Midlife is often a time of psychological stress: children may be leaving home, a partner may be lost through death or divorce, and roles may be changing at home and work. Health problems — pain, depression, or a sleep disorder such as sleep apnea — may be part of the picture as well. Another problem is that as we grow older, the normal sleep cycle becomes shorter, and we spend less time in deep sleep.
Whatever the original cause, difficulty staying asleep often gives rise to worry over not getting enough sleep, and a vicious cycle develops in which this worry itself becomes the main source of insomnia.
Fortunately, there are many things you can do to remedy sleep-maintenance insomnia. It’s especially important to develop habits that promote healthful sleep, through a collection of practices called sleep hygiene.
Sleep hygiene tips
Stay away from stimulants. Avoid caffeinated beverages after 1 or 2 p.m. — or altogether. Caffeine blocks the effects of adenosine, a brain chemical thought to promote sleep.
Limit alcohol to no more than one drink a day. Alcohol interferes with deep sleep and can interfere with breathing.
Stop smoking. Nicotine makes it harder to fall asleep and harder to stay asleep.
Don’t nap if you can avoid it. If you can’t stay awake in the afternoon, take a 15- to 20-minute nap — that’s usually long enough to improve alertness but not so long that you feel groggy afterward.
Exercise. Getting regular aerobic exercise can help you fall asleep faster, get more deep sleep, and awaken less often during the night. But avoid exercise within a few hours of bedtime.
Set a sleep schedule. Once you determine how much time in bed you need, go to bed each night and get up each morning at the same time.
Make your bedroom a sleep sanctuary. Reserve it for sleep, intimacy, and restful activities such as meditation and reading for pleasure. Keep it cool, dark, and quiet.
Establish a relaxing routine before bedtime. Consider meditation, a warm shower, listening to quiet music, or some simple stretches to loosen muscles.
You can’t get back to sleep if your mind is racing or your muscles are tense. To calm the mind and relax the muscles, consider meditation, deep breathing, progressive muscle relaxation, or biofeedback. You can learn most of these techniques by taking classes or on your own from books, CDs, or DVDs.
Practicing relaxation techniques during the day for 15 or 20 minutes not only offers many health benefits, it also establishes a routine that you can invoke when you wake up in the middle of the night.
Cognitive behavioral therapy
Cognitive behavioral therapy (CBT) teaches you new ways to think about problems in your life and better strategies for dealing with those problems. Research has shown that CBT provides better long-term relief for insomnia, especially primary insomnia, than sleep medications.

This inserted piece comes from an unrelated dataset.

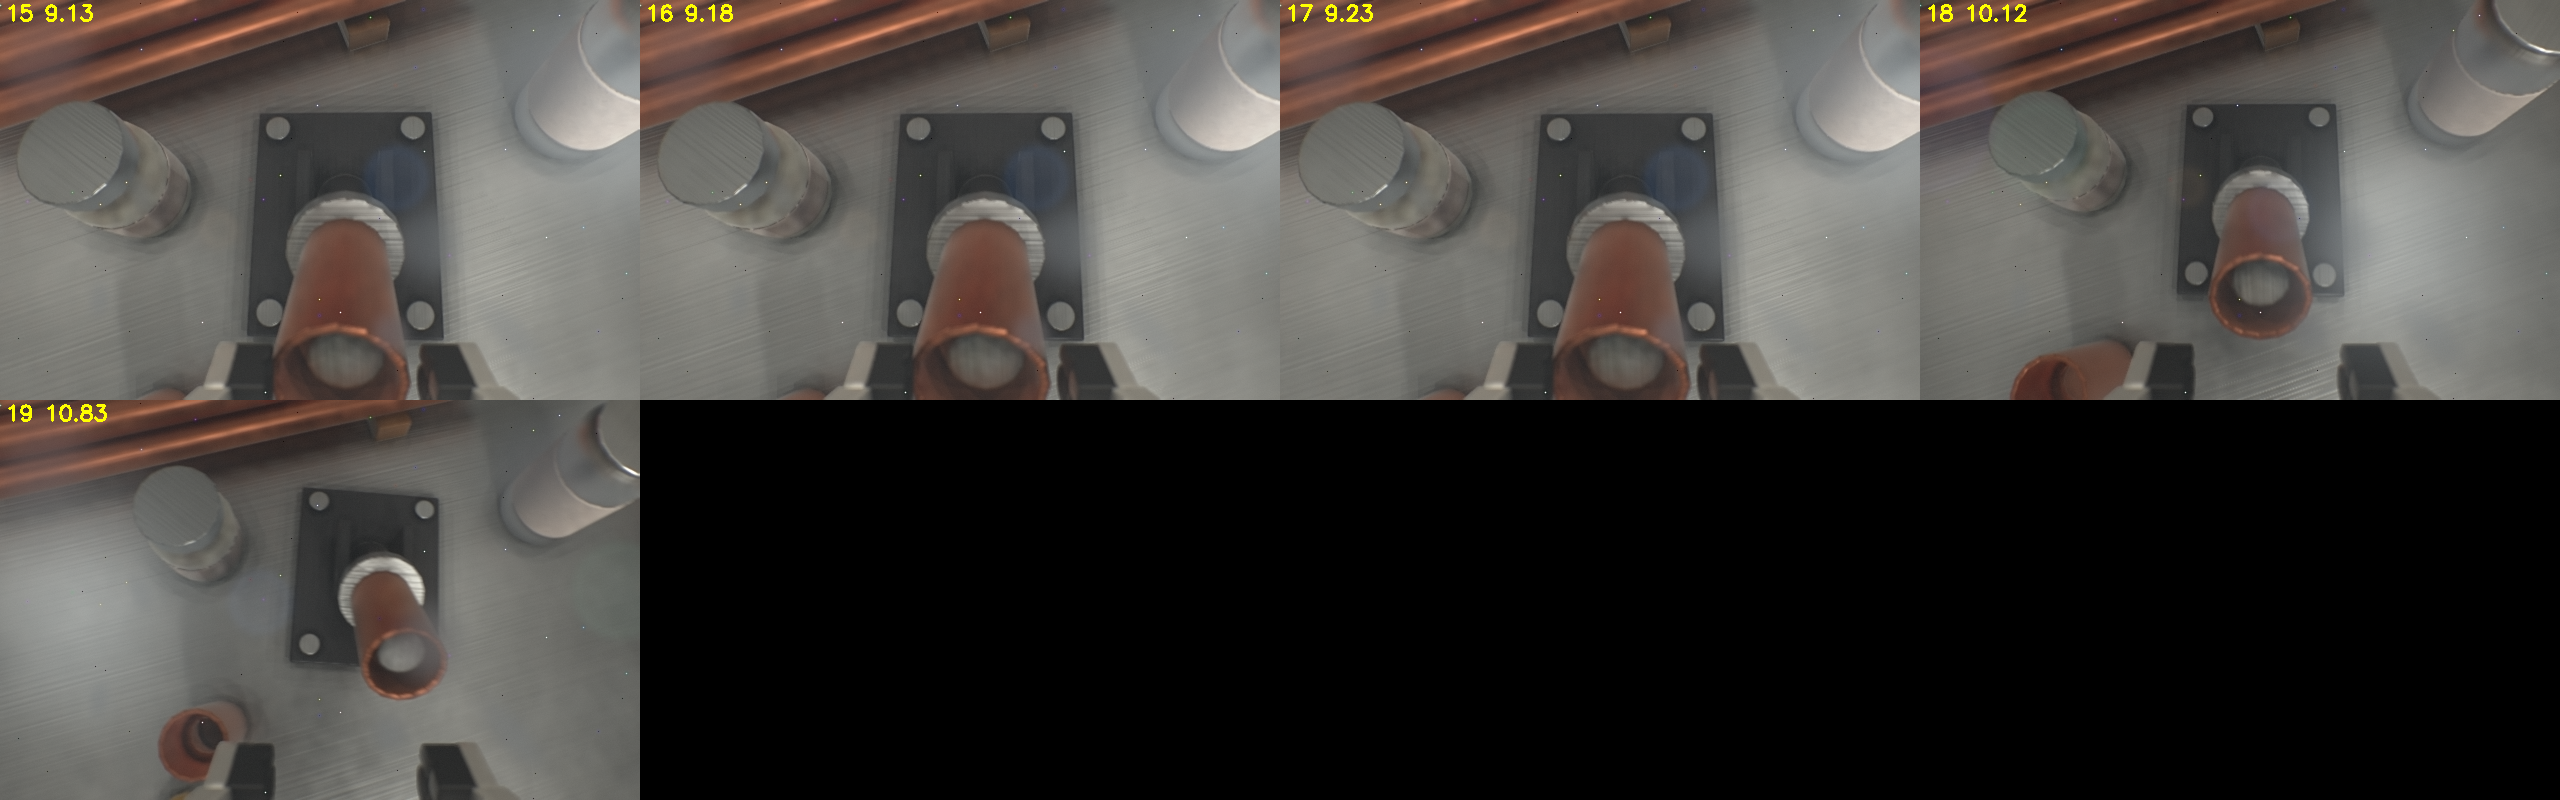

If you have any ongoing sleep problem, especially if it results in daytime sleepiness, see your primary care provider to investigate the possible causes. You may need a change in medications or treatment for an underlying medical condition.
One of the best aids in figuring out sleep problems is a sleep diary. For a week or two, keep track of your sleep patterns — especially how much time you spend in bed and how much of that time you’re awake.
To establish a more restorative sleep pattern, try going to bed later. Estimate from your diary how much sleep you actually get each night. If you get six hours and you need to wake up at 6 a.m., then don’t go to bed until midnight — even if you feel sleepy before then. When you’ve been able to sleep most of your allotted six hours for five to seven days, go to bed 15 minutes earlier, repeating the process until you reach optimal sleep efficiency: 85% or more of your time in bed spent sleeping. This technique, called sleep restriction, may at first make you feel sleep-deprived, but it can be very effective if you stick with it, while also continuing other efforts to improve sleep, including sleep hygiene and the relaxation and cognitive behavioral strategies.